Threat: Exploitation of ktlint Vulnerability (Leading to Code Execution)

  • Threat: Exploitation of ktlint Vulnerability (Leading to Code Execution)

    • Description: An attacker discovers a zero-day vulnerability in ktlint itself (e.g., in the parsing logic, rule engine, or a specific built-in rule) that allows for arbitrary code execution. They craft a specially designed Kotlin file that, when processed by ktlint, triggers the vulnerability and executes malicious code. This is less likely than the malicious rule scenario but still a significant risk.

    • Impact:

      • Remote code execution on the developer's machine or CI/CD server.
      • Data exfiltration.
      • Code modification.
      • System compromise.

    • Affected ktlint Component: Potentially any part of ktlint, depending on the specific vulnerability. Likely areas include:

      • KtLint.kt (main entry point and processing logic)
      • com.pinterest.ktlint.core.ast (Abstract Syntax Tree parsing)
      • Specific rule implementations within com.pinterest.ktlint.ruleset.standard or com.pinterest.ktlint.ruleset.experimental

    • Risk Severity: High (Potentially Critical if a readily exploitable RCE is found)
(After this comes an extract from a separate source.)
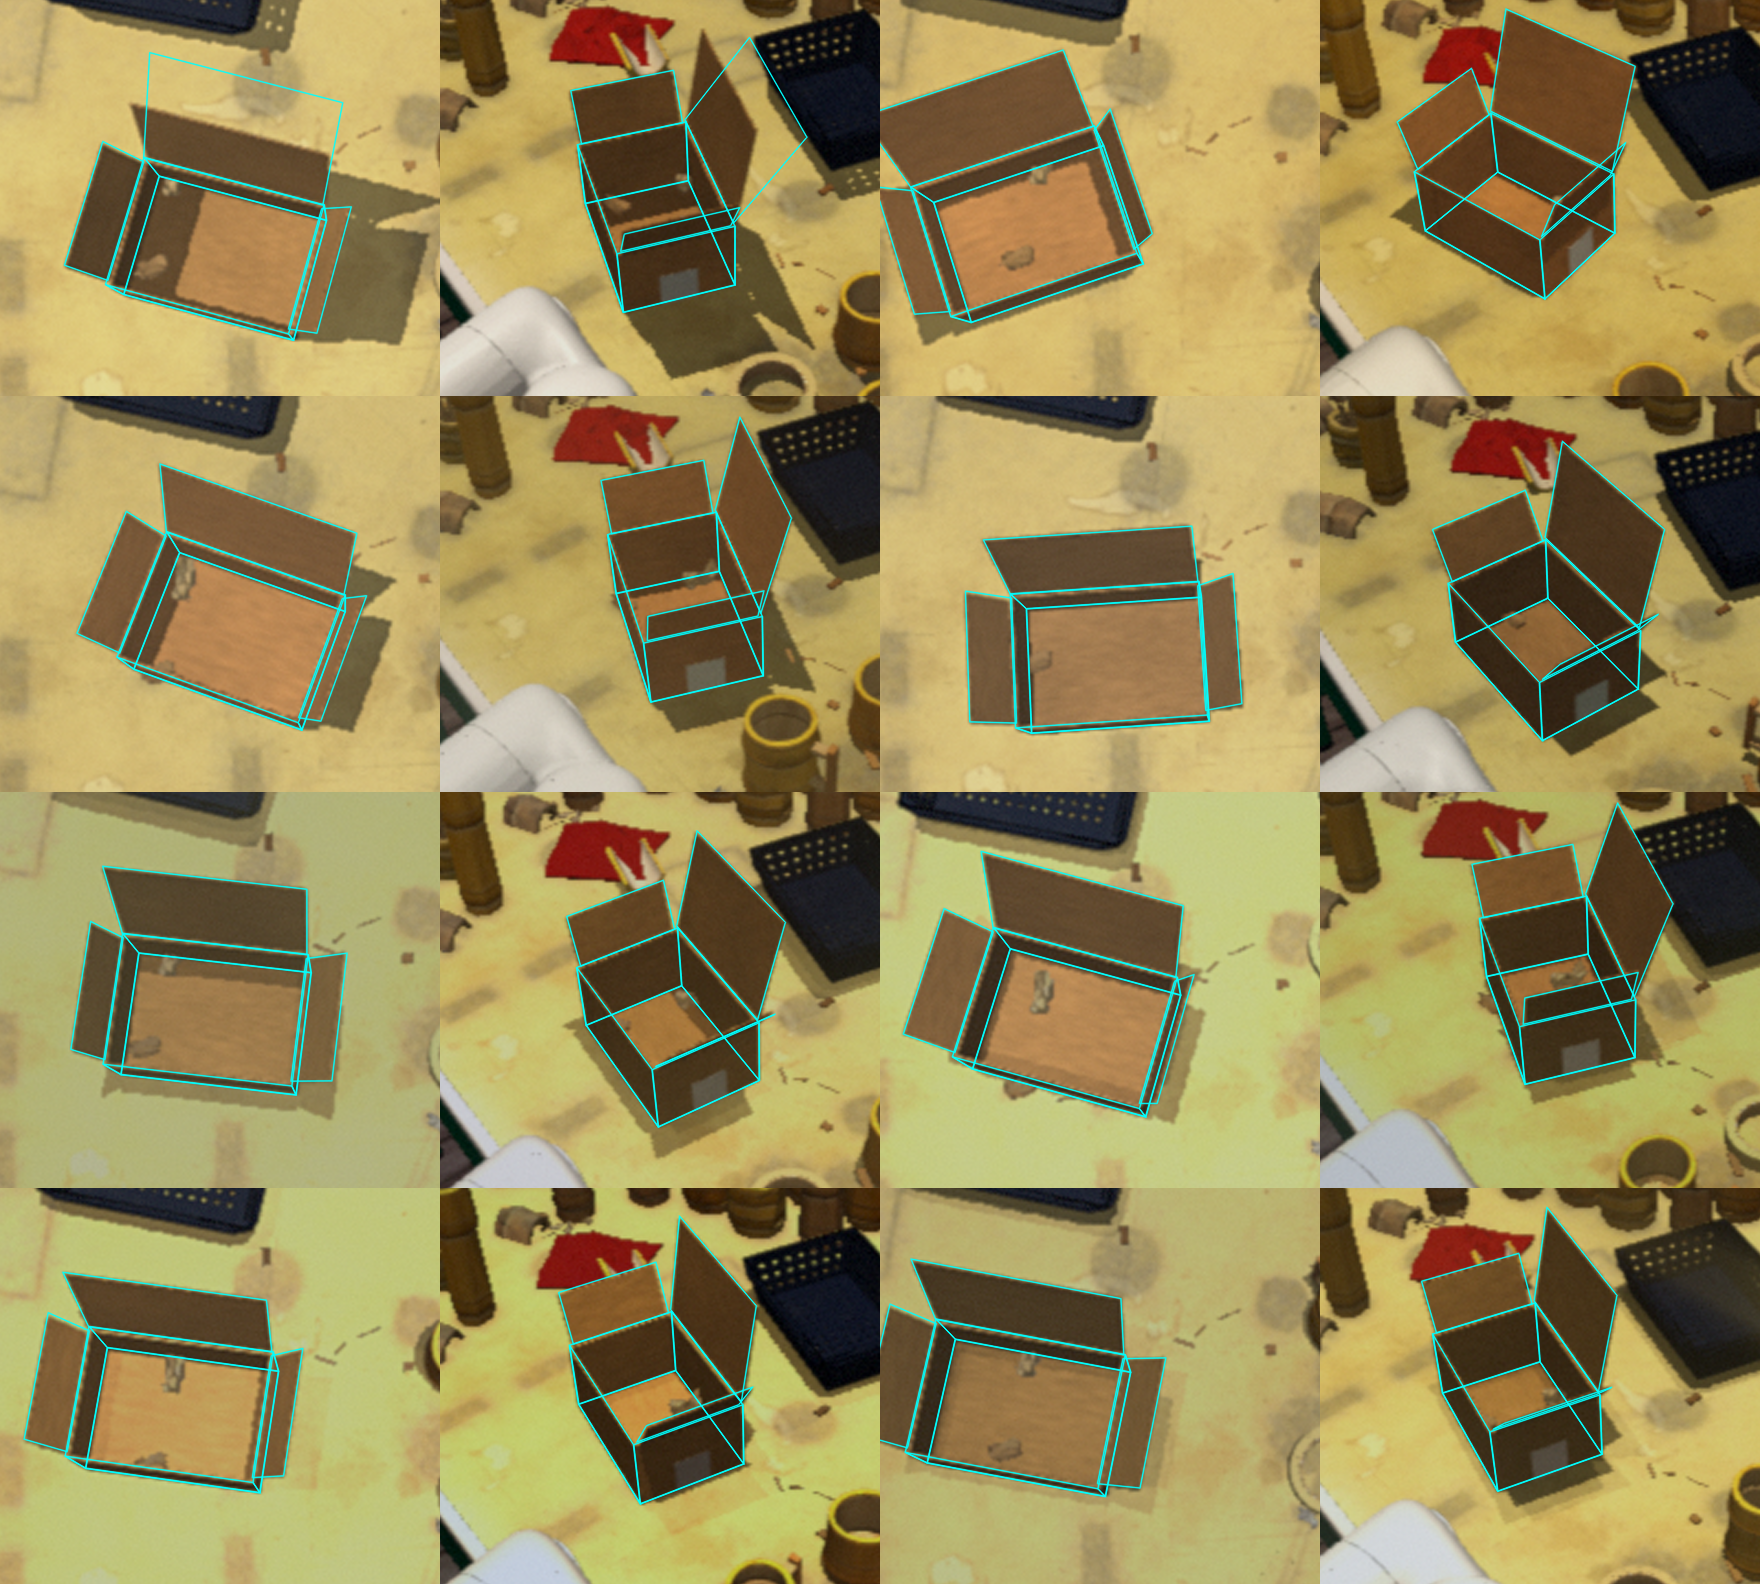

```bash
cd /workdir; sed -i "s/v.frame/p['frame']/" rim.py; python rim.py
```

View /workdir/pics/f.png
    • Mitigation Strategies:

      • Keep Updated: Maintain a strict policy of updating to the latest version of ktlint immediately upon release. Automate this process in CI/CD.
      • Monitor Advisories: Actively monitor ktlint's security advisories, release announcements, and any relevant security mailing lists for vulnerability disclosures.
      • Sandboxing: As with malicious rules, running ktlint in a sandboxed environment (e.g., Docker) significantly reduces the impact of a potential code execution vulnerability.
      • Fuzzing (Advanced): For organizations with high security requirements, consider implementing fuzz testing of ktlint to proactively discover vulnerabilities before attackers do. This is a specialized security testing technique.
      • Vulnerability Scanning (Advanced): Integrate static analysis tools that can scan ktlint's codebase itself for potential vulnerabilities.